Autrefois, la censure était une administration, aujourd’hui, c’est l’ensemble des lignes éditoriales au service de la morale, c’est-à-dire l’ensemble des préjugés des élites dirigeantes.

Comment expliquer qu’après l’envoi, à la presse écrite et aux médias, de plus de 500 exemplaires de notre ouvrage La Vérité sur la crise – La crise est finie ! Tenez bon, la suivante arrive… (Ed. Léo Scheer), aucun article n’ait mentionné l’existence même de ce livre, et encore moins consacré de critiques, mêmes hostiles.

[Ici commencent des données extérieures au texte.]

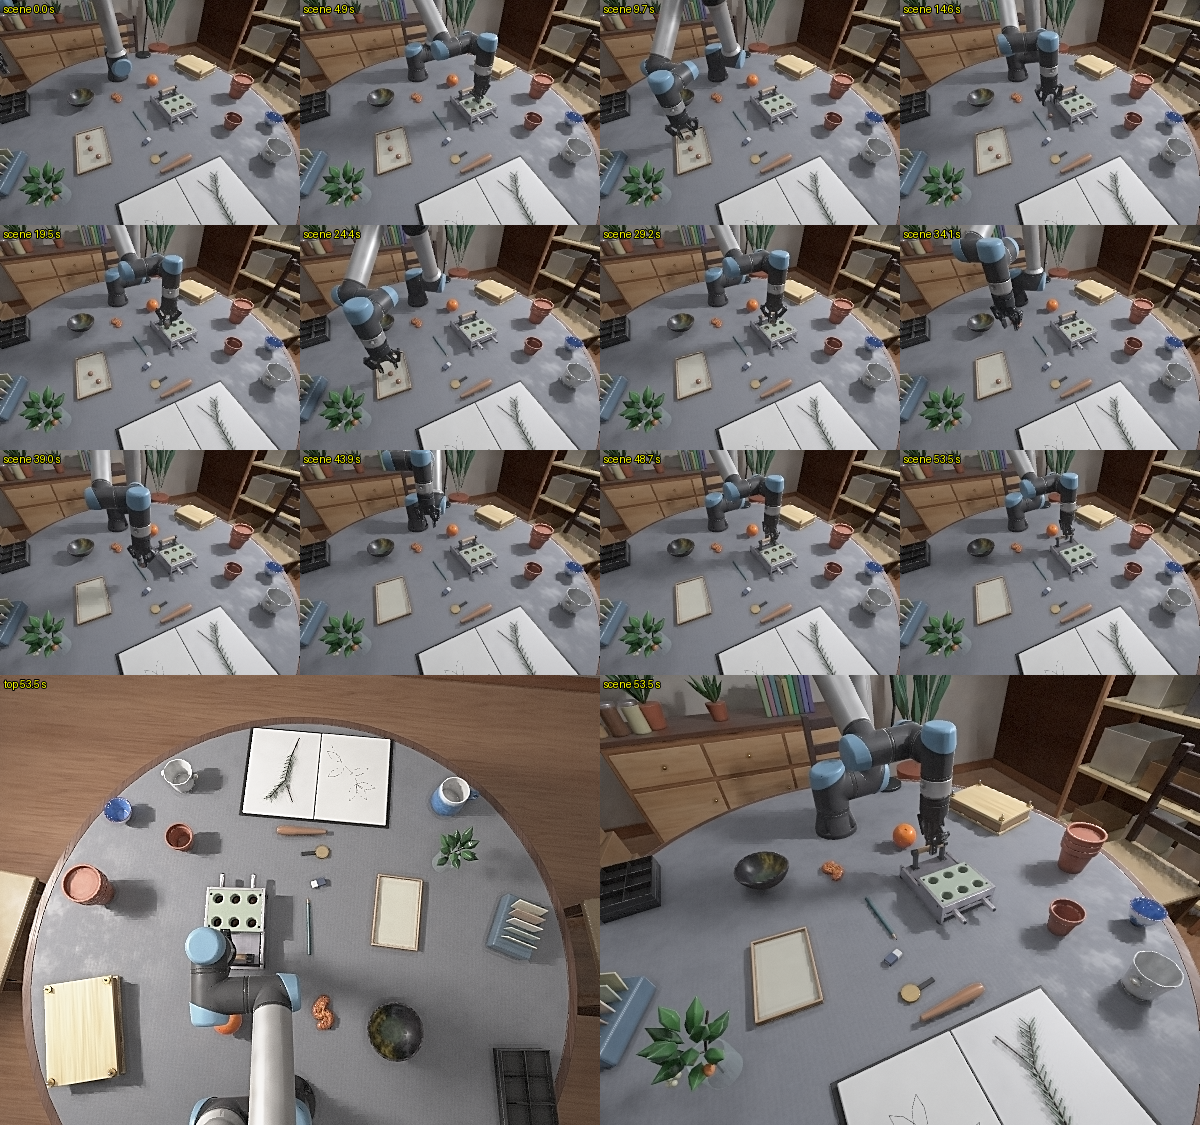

Pourtant, face à « l'accaparement des journaux par le capital centralisé, dix, vingt, cinquante journaux entre les mains d'un homme ou d'un groupe financier », la loi du 29 mars 1935 portant statut du journaliste établit la clause de conscience qui fonde la liberté intellectuelle du journaliste.

Mais, les ordres ont été obéis et les consignes suivies…

Des marchés financiers qui ne jouent plus leur rôle. Depuis, les déréglementations des années 1980, les marchés financiers sont devenus spéculatifs et ils ont cessé d’être efficients, ils n’assurent plus l’allocation optimale des capitaux, fondement même de l’économie libérale.

Aujourd’hui, les analystes des plus grandes banques d’affaires américaines multiplient les conseils de prudence vis-à-vis des investissements sur les marchés financiers. D’ailleurs, on ne parle plus des subprimes, les banques les comptabilisent comme si c’étaient de « bons crédits » à conserver jusqu’à échéance !

Mais il est interdit de parler de la crise… D’ailleurs, officiellement, elle est toujours finie.

Et pourtant, comme le montrent de nombreuses enquêtes d’opinions, comme celles réalisées par Ipsos pour le Ministère de l’Economie, des Finances et de l’Industrie ou pour le groupe de conseils en ressources humaines Altédia et le quotidien les Echos : 71% des Français, soit plus des deux tiers, pensent, sentent, que « le gros de la crise est devant nous. »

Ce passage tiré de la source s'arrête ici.